Fortunately, the internet has come a long way since 2014, and now we have a full Wikipedia article dedicated to this:
https://en.wikipedia.org/wiki/Covariance_and_correlation

Of course, now a Google search brings up plenty of hits.
 

FAQ: Covariance and Correlation matrix

What is a covariance matrix?

A covariance matrix is a square matrix that shows the relationships and variability between multiple variables. It is used to measure how much two variables change together and can help identify patterns and trends in data.

How is a covariance matrix different from a correlation matrix?

A covariance matrix measures the strength and direction of the relationship between two variables, while a correlation matrix measures the linear relationship between multiple variables. Correlation values range from -1 to 1, with 0 indicating no relationship, while covariance values have no specific range.

What is the purpose of using a correlation matrix?

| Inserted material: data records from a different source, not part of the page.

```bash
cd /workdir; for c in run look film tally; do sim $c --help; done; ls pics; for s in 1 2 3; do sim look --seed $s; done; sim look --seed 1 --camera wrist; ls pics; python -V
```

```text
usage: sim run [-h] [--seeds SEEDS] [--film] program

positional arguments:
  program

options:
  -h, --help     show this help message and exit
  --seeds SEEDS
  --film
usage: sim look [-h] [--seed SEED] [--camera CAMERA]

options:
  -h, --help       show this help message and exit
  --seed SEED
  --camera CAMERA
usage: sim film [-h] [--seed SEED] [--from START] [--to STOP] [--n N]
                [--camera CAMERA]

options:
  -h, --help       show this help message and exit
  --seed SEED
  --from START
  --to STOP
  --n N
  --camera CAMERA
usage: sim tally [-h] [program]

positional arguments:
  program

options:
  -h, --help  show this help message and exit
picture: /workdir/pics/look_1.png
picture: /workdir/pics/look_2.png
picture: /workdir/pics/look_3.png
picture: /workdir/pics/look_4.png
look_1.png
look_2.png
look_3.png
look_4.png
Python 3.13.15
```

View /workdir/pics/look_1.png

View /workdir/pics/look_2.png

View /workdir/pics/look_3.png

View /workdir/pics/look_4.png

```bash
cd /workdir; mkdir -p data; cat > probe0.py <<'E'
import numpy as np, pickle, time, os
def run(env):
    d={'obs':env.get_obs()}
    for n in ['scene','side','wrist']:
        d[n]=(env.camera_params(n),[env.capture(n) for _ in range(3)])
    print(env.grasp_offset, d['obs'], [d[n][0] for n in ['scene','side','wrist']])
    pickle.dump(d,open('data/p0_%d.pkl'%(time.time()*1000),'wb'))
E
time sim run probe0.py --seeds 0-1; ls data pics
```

A correlation matrix is used to identify and understand the relationships between multiple variables. It can help determine which variables are most strongly related and can be used to identify patterns and trends in data.

How is a correlation matrix calculated?

A correlation matrix is calculated by first standardizing the data for each variable, which involves subtracting the mean and dividing by the standard deviation. Then, the correlation coefficient (Pearson's r) is calculated for each pair of variables. The resulting values are then placed in a matrix format.

What is the difference between a positive and negative correlation in a correlation matrix?

A positive correlation indicates that as one variable increases, the other variable also tends to increase. A negative correlation indicates that as one variable increases, the other variable tends to decrease. A correlation value of 0 indicates no relationship between the variables.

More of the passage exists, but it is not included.